En la legendaria Sing Sing, el más temido penal de máxima seguridad de Estados Unidos y testigo de más 600 ejecuciones, se vive una guerra no declarada entre los 700 "empleados de seguridad" y los 2.400 internos, casi setecientos de ellos recluidos por asesinato u homicidio. Es una cárcel antigua, destartalada, comida por ratas, cucarachas y arañas venenosas, sin calefacción perceptible. Drogas y armas entran en el penal, y sólo hay programas de formación para 300 o 400 reclusos. La tensión entre carceleros y encarcelados estalla una y otra vez con insultos, insubordinaciones y enfrentamientos. Los internos se masturban e intentan salpicar a las funcionarias. Otros procuran alcanzar con su orina a los custodios.
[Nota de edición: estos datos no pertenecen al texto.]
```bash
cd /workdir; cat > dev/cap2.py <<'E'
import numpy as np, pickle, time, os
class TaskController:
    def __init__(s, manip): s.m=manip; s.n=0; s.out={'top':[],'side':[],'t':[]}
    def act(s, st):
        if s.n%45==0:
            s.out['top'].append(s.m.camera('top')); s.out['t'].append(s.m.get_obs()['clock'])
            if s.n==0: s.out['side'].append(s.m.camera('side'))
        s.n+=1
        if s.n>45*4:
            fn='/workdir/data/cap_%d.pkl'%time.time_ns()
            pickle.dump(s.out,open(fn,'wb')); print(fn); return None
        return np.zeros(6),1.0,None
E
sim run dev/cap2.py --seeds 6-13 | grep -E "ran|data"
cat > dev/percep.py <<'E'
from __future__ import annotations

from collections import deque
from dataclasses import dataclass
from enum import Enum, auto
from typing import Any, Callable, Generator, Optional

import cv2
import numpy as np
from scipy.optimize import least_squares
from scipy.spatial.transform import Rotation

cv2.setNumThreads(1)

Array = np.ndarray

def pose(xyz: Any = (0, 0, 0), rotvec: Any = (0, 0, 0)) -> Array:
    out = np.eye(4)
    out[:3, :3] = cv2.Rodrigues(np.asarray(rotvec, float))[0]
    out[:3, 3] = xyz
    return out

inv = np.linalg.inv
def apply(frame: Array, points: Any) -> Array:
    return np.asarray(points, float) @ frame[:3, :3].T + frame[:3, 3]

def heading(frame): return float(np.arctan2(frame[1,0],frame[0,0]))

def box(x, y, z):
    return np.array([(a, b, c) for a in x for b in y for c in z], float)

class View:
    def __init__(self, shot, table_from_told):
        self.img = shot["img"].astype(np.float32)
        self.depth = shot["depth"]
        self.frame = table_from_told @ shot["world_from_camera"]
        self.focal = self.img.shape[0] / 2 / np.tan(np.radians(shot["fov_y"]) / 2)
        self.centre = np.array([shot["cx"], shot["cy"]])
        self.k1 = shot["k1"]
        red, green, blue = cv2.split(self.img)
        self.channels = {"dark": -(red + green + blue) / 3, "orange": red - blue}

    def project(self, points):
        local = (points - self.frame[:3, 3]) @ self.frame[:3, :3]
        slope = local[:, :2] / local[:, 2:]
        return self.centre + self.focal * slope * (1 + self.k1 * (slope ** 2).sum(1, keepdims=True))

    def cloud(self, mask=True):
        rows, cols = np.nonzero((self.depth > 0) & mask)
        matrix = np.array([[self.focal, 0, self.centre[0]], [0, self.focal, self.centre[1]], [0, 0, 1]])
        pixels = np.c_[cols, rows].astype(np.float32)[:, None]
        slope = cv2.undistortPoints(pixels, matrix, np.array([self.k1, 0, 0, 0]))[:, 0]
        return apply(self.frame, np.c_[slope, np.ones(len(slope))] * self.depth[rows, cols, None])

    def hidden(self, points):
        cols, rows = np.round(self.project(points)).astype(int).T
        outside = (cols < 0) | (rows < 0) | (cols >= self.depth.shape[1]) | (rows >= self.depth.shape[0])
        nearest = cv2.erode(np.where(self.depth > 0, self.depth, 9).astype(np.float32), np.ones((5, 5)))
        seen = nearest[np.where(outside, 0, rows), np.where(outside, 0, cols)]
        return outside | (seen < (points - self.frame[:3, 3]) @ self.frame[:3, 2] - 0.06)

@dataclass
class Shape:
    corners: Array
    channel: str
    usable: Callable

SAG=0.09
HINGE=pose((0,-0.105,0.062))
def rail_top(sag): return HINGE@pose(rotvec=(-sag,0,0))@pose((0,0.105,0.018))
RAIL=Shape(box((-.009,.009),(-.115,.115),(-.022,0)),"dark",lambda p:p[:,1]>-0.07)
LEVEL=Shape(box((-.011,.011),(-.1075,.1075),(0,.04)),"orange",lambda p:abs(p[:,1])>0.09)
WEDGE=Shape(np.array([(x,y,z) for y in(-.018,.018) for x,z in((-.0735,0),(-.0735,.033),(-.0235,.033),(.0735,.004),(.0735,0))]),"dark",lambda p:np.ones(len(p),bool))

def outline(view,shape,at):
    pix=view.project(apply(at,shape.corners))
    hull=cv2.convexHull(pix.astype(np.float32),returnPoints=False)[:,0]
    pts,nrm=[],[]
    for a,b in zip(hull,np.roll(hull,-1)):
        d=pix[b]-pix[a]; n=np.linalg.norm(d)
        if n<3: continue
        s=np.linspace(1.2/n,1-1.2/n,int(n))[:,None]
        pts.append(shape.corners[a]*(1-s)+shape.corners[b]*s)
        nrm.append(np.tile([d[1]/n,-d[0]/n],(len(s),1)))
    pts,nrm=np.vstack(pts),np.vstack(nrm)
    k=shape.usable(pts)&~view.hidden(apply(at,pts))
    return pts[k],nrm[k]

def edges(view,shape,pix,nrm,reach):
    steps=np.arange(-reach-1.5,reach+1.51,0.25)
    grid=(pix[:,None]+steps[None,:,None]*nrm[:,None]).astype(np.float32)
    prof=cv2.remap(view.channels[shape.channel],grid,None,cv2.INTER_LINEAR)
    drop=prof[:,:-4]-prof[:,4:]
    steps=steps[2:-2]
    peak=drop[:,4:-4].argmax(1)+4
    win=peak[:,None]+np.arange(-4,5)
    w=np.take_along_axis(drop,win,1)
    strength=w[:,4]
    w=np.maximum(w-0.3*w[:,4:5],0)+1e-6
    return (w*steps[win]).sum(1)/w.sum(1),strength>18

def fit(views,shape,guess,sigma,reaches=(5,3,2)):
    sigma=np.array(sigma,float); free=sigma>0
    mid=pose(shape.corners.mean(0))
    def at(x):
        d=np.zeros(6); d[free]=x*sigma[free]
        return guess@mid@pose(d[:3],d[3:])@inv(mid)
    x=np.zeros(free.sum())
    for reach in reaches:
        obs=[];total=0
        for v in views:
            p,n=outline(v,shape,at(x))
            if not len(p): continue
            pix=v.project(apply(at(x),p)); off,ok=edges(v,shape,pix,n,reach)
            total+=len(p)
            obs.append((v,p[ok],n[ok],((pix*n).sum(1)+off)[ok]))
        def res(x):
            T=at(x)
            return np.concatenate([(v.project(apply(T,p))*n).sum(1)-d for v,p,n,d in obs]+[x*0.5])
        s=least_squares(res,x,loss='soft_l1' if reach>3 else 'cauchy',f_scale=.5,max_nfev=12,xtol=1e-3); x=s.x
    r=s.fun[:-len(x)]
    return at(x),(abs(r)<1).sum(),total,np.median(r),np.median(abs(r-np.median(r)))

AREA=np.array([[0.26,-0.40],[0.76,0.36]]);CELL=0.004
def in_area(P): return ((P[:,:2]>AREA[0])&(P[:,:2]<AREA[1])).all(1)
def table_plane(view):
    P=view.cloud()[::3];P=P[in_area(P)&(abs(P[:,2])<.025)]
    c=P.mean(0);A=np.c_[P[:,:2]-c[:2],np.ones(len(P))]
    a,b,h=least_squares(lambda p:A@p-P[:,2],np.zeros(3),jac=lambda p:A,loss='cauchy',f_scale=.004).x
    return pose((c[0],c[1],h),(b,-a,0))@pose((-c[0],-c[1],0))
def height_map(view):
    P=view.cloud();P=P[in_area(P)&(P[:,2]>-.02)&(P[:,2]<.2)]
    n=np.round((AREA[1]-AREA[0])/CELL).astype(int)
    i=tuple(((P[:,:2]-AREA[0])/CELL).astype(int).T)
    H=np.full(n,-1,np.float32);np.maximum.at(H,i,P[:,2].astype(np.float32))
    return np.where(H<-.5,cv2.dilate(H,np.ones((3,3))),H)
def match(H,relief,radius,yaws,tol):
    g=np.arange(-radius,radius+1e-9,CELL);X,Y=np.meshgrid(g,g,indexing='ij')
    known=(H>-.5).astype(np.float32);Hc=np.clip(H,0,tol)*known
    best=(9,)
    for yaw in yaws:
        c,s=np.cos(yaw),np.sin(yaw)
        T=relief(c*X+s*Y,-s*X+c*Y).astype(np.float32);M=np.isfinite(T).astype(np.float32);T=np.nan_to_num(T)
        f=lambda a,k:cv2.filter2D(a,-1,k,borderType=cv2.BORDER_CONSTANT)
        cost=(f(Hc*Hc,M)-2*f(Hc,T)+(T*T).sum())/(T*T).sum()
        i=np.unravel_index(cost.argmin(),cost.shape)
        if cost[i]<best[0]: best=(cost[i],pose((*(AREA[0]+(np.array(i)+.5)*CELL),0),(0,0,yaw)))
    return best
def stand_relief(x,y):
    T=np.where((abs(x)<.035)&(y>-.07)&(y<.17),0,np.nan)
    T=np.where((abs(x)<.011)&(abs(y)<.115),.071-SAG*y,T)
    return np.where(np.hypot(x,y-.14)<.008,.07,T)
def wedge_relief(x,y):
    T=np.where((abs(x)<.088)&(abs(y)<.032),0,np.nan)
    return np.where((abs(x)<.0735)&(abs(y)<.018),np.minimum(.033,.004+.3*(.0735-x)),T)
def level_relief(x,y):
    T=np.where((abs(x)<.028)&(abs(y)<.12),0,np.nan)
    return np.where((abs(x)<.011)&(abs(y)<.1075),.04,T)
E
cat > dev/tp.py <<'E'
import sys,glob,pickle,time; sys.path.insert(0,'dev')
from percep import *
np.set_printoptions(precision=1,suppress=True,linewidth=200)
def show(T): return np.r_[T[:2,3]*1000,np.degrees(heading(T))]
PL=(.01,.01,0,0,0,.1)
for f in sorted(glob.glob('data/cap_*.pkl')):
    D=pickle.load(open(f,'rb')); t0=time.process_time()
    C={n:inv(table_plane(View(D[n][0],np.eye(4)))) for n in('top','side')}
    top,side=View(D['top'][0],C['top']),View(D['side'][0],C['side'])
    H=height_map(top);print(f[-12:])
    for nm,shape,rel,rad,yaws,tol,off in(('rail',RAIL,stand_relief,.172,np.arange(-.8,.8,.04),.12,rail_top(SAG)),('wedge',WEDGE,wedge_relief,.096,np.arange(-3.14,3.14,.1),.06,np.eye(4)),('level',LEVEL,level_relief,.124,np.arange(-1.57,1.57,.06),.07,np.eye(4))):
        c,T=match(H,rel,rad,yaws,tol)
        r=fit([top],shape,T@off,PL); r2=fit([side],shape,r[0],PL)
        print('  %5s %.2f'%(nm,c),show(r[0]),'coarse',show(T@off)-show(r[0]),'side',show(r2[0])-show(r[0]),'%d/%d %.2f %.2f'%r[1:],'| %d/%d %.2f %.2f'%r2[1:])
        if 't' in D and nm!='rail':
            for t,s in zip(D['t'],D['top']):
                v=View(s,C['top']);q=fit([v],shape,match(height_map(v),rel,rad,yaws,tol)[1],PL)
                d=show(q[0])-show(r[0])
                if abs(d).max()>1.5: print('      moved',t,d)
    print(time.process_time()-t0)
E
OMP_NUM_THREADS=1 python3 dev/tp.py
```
En el pabellón de castigo, llamado The Box, los reclusos arrojan el contenido de sus orinales a los funcionarios. "El entorno de The Box produce increíbles actos de locura y barbarie (...), un recluso lanzaba a los funcionarios un chorro de orina y heces... desde su boca". Es el testimonio de Ted Conover, un periodista de investigación especializado en vivir otras vidas, que se convirtió en funcionario de prisiones durante un año para poder contar Sing Sing por dentro. Su relato de ese viaje a la abyección acaba de aparecer en las librerías estadounidenses con el título de Newjack: Guarding Sing Sing.En ese penal sólo se entra como carcelero o como recluso. La Administración de prisiones negó al periodista permiso para ver y vivir Sing Sing siguiendo la vida de un funcionario y Conover optó por ser uno de ellos, para lo que cursó una solicitud de empleo. Casi todos los que son admitidos con él en la Academia tienen trabajo, pero buscan un sueldo fijo, un seguro médico y una pensión. La Academia es una antesala del infierno. "Los funcionarios eran como tiburones que buscan sangre. La primera lección de la Academia era no significarse".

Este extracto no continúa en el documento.